When organizations begin evaluating Zero Trust Network Access (ZTNA), the conversation often starts—and ends—with web applications. Browser-based access to SaaS and internal web apps is frequently presented as the primary ZTNA use case, leaving a critical question unanswered: What about SSH, RDP, and other forms of console access? For most enterprises, administrative access to servers, infrastructure, and legacy systems remains one of the highest-risk access paths in the environment, yet many ZTNA discussions implicitly assume that this type of access will continue to rely on traditional VPNs. This gap is not just an oversight—it represents one of the biggest missed opportunities in modern access security.
The Hidden Risk of Console Access
Remote access to infrastructure via protocols like SSH and RDP is essential for IT operations, DevOps, and support teams. Unfortunately, it is also a favorite target for attackers. VPNs were never designed to provide granular control over this kind of access. Once connected, users gain broad network-level reach, even if they only need access to a single system. This creates an unnecessarily large attack surface and enables lateral movement if credentials are compromised. Many high profile breaches have repeatedly demonstrated the risk of over-permissive remote access. In many cases, attackers didn’t exploit exotic vulnerabilities—they simply logged in using stolen credentials and moved freely across the network. If zero trust is about never trusting, always verifying, then console access cannot be exempt.
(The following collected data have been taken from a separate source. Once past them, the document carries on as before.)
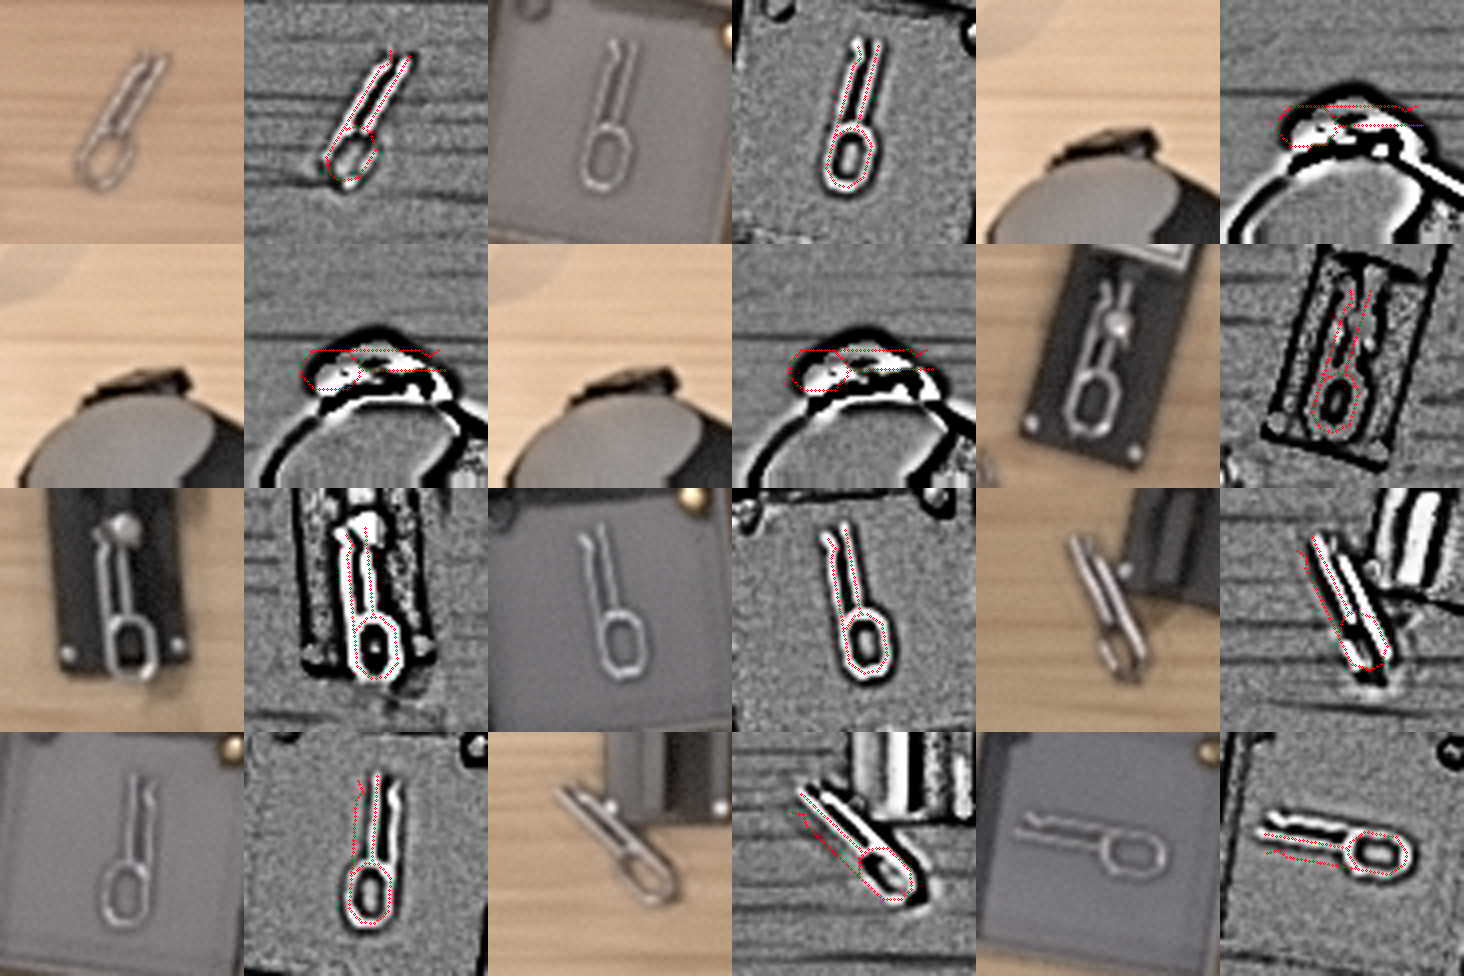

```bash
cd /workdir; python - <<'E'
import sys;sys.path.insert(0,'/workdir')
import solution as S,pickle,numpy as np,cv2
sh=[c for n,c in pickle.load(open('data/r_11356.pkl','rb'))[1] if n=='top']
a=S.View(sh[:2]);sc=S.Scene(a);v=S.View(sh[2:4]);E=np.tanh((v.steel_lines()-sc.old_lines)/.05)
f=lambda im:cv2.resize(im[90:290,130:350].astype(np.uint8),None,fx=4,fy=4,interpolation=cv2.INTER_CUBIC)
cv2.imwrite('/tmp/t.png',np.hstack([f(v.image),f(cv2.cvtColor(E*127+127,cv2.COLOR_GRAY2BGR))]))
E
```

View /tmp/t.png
Why ZTNA Is Often Deployed First for Web Applications
Early ZTNA solutions focused heavily on web applications for a practical reason: HTTP-based traffic is easier to broker and control. From a product design perspective, securing browser access was a logical first step. However, this narrow focus has created a misconception that ZTNA is inherently limited to web apps. As a result, many organizations are left with a split access model:
- ZTNA for web applications
- VPNs for SSH, RDP, and infrastructure access
This hybrid approach undermines the core goals of zero trust. It preserves the most dangerous access paths while modernizing only the least risky ones.
Applying Zero Trust Principles to SSH and RDP
Securing console access using zero trust principles requires a shift in how access is granted and enforced. Rather than providing network-level connectivity, a zero trust approach enforces access at the application or service boundary. This means:
- Users are granted access only to the specific system and protocol they are authorized to use
- Access is evaluated based on identity, device posture, and contextual risk
- Trust is continuously re-evaluated throughout the session
- No implicit trust is granted to the surrounding network
In practice, this allows organizations to secure SSH, RDP, and similar protocols without exposing internal networks or relying on broad VPN tunnels.
Eliminating VPNs for Administrative Access
Replacing VPN-based console access with ZTNA provides several tangible benefits:
- Reduced Attack Surface
- By eliminating network-level access, ZTNA dramatically limits lateral movement opportunities. Even if credentials are compromised, attackers cannot pivot freely across the environment.
- Improved Visibility
- ZTNA enables organizations to see who is accessing what, from where, and under what conditions. This level of visibility is often lacking in traditional VPN deployments.
- Stronger Access Controls
- Access decisions can incorporate device security posture, compliance status, and contextual risk—ensuring that only trusted devices can initiate sensitive console sessions.
- Simplified Operations
- ZTNA reduces reliance on complex VPN configurations, firewall rules, and split-tunnel policies, making access easier to manage at scale.
Beyond Identity-Only Access
One of the most important lessons learned from early ZTNA deployments is that identity alone is not enough—especially for infrastructure access. Administrators frequently connect from:
- Personal devices
- Temporary or contractor-managed systems
- Shared jump hosts
A zero trust approach to console access must account for device posture and risk, not just who the user is. Continuous evaluation ensures that if a device becomes non-compliant during a session—such as losing endpoint protection—access can be restricted or terminated in real time.
A Unified Access Model for Applications and Infrastructure
Enterprises should not have to maintain separate access strategies for different types of resources. A mature ZTNA solution extends zero trust controls consistently across:
- SaaS and cloud applications
- Hosted and on-premises web apps
- Infrastructure and administrative services (SSH, RDP, and more)
By enforcing policy centrally and applying it at the application and service level, organizations can replace VPNs entirely—without disrupting workflows or introducing unnecessary complexity.
Rethinking What ZTNA Is For
ZTNA was never meant to be a browser-only solution. At its core, zero trust is about reducing risk by tightly controlling access to all resources, especially the most sensitive ones. If VPNs remain the default method for SSH and RDP, organizations are leaving a critical gap in their zero trust strategy. Extending ZTNA to console access closes that gap and brings administrative access into the same security model as the rest of the environment. As enterprises continue to modernize their access strategies, the question is no longer whether ZTNA can replace VPNs for web applications—but whether it can replace them everywhere they matter most.